We’ve already got a glimpse of that with observers in subscribe()
method and their error
callback. However, this way of handling errors has some big disadvantages. First off, it’s finite, meaning you can’t easily recover from error even if you want to. And also, it goes against Angular’s philosophy of separation of concerns.
There’s a special operator that can be used for handling errors and solves both of these issues - catchError()
. To show its use, let’s bring up the fromFetch()
creation function:
import { fromFetch } from "rxjs/fetch";
import { catchError, retry } from "rxjs/operators";
const observable$ = fromFetch("/example.json").pipe(
retry(3),
catchError(() => {
return Promise.resolve([]);
})
);
We pipe both retry()
and catchError()
to our fromFetch()
observable. retry()
is another useful operator that will resubscribe to the source observer upon error and retry running it up to the specified number of resubscriptions.
catchError()
gets handed a callback, that upon receiving the caught error, and source observable decides whether to throw this or new error, return the source observable and try again, or return any different kind of value.
In the example above, I return Promise.resolve([])
as the “fallback value” upon error.
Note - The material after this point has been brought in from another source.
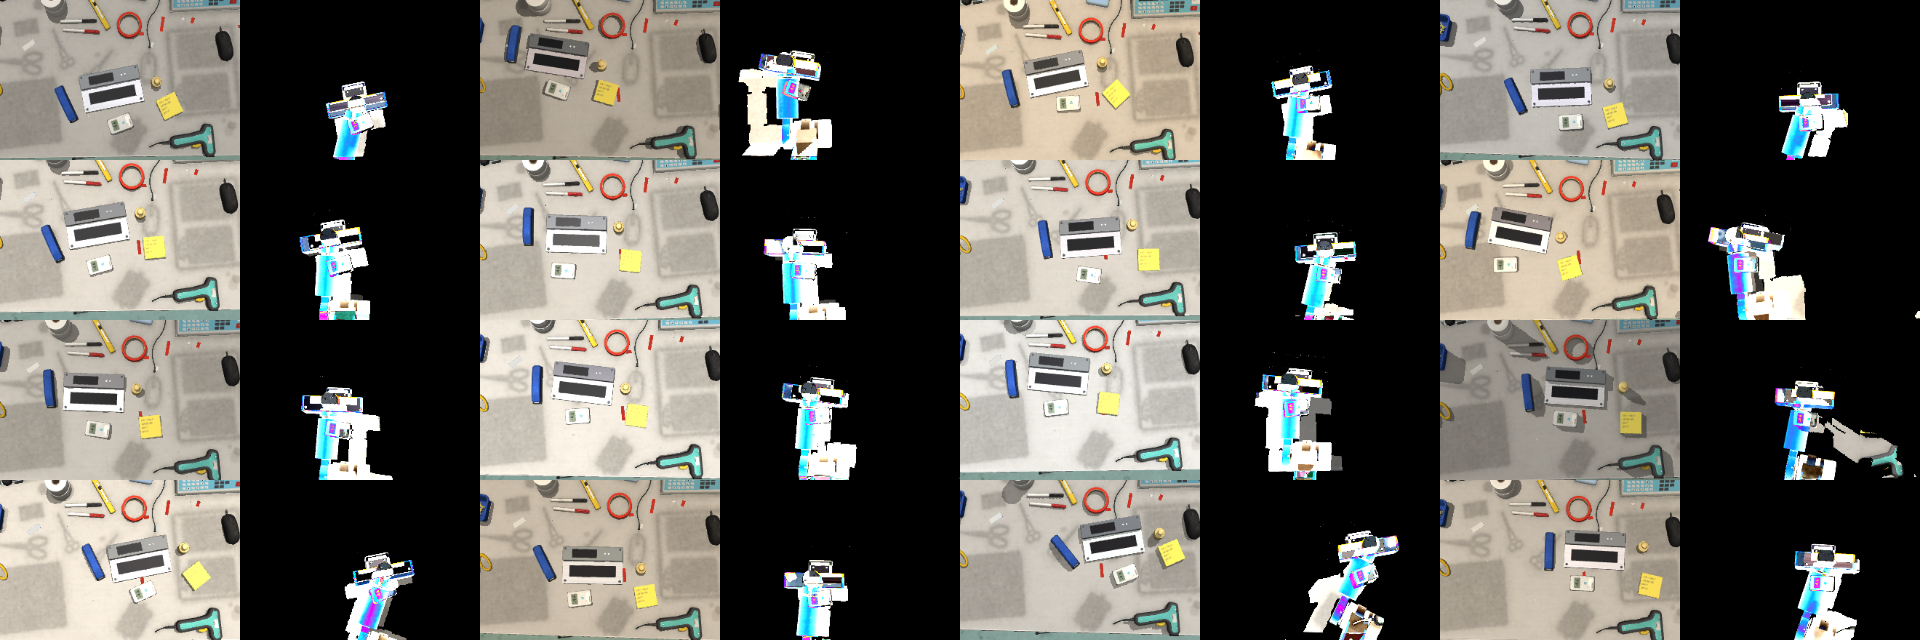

This will, in turn, result in an empty array being retrieved on the subscription’s end when a fetching error happens, as fromFetch()
will automatically unwrap the promise.
This short overview should provide you with a basic notion of what catchError()
and other error-handling operators are all about. They might seem a bit unnecessary right here, but in more complex scenarios with nested observables, when used alongside AsyncPipe, or in other edge cases, they become invaluable.
Summary
This detailed primer on RxJS and FRP in Angular should leave you with a solid understanding of the basics. It’s enough to start experimenting on your own or go to learn more advanced topics, such as observable nesting, Subjects, Schedulers, or complex operators.
RxJS and Angular form a great combo that can lead to simple, clean, and enjoyable code when used correctly. Sure, it requires learning a few new concepts, but this knowledge then pays off in better code and a better understanding of it.